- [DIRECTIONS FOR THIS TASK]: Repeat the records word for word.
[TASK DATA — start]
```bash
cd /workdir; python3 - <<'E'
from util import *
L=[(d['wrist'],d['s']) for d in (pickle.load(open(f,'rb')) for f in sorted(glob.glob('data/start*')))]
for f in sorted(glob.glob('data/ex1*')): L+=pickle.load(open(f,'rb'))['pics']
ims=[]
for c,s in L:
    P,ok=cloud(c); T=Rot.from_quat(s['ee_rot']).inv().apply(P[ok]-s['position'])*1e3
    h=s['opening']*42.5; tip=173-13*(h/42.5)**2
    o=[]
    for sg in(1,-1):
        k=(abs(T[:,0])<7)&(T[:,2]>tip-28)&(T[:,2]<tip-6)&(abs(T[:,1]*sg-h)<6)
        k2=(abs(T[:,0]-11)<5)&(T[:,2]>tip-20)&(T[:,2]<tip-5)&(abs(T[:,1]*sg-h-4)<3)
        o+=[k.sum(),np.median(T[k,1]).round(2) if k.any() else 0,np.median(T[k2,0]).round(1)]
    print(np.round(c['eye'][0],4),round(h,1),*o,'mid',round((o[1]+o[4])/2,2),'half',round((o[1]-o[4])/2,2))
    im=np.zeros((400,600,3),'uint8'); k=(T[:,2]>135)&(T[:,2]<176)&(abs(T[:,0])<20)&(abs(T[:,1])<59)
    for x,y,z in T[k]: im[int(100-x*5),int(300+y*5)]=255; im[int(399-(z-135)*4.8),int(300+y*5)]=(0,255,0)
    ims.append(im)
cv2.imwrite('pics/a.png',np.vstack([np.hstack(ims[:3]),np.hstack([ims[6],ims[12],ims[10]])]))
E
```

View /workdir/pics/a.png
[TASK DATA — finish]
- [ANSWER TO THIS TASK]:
```bash
cd /workdir; python3 - <<'E'
from util import *
L=[(d['wrist'],d['s']) for d in (pickle.load(open(f,'rb')) for f in sorted(glob.glob('data/start*')))]
for f in sorted(glob.glob('data/ex1*')): L+=pickle.load(open(f,'rb'))['pics']
ims=[]
for c,s in L:
    P,ok=cloud(c); T=Rot.from_quat(s['ee_rot']).inv().apply(P[ok]-s['position'])*1e3
    h=s['opening']*42.5; tip=173-13*(h/42.5)**2
    o=[]
    for sg in(1,-1):
        k=(abs(T[:,0])<7)&(T[:,2]>tip-28)&(T[:,2]<tip-6)&(abs(T[:,1]*sg-h)<6)
        k2=(abs(T[:,0]-11)<5)&(T[:,2]>tip-20)&(T[:,2]<tip-5)&(abs(T[:,1]*sg-h-4)<3)
        o+=[k.sum(),np.median(T[k,1]).round(2) if k.any() else 0,np.median(T[k2,0]).round(1)]
    print(np.round(c['eye'][0],4),round(h,1),*o,'mid',round((o[1]+o[4])/2,2),'half',round((o[1]-o[4])/2,2))
    im=np.zeros((400,600,3),'uint8'); k=(T[:,2]>135)&(T[:,2]<176)&(abs(T[:,0])<20)&(abs(T[:,1])<59)
    for x,y,z in T[k]: im[int(100-x*5),int(300+y*5)]=255; im[int(399-(z-135)*4.8),int(300+y*5)]=(0,255,0)
    ims.append(im)
cv2.imwrite('pics/a.png',np.vstack([np.hstack(ims[:3]),np.hstack([ims[6],ims[12],ims[10]])]))
E
```

View /workdir/pics/a.png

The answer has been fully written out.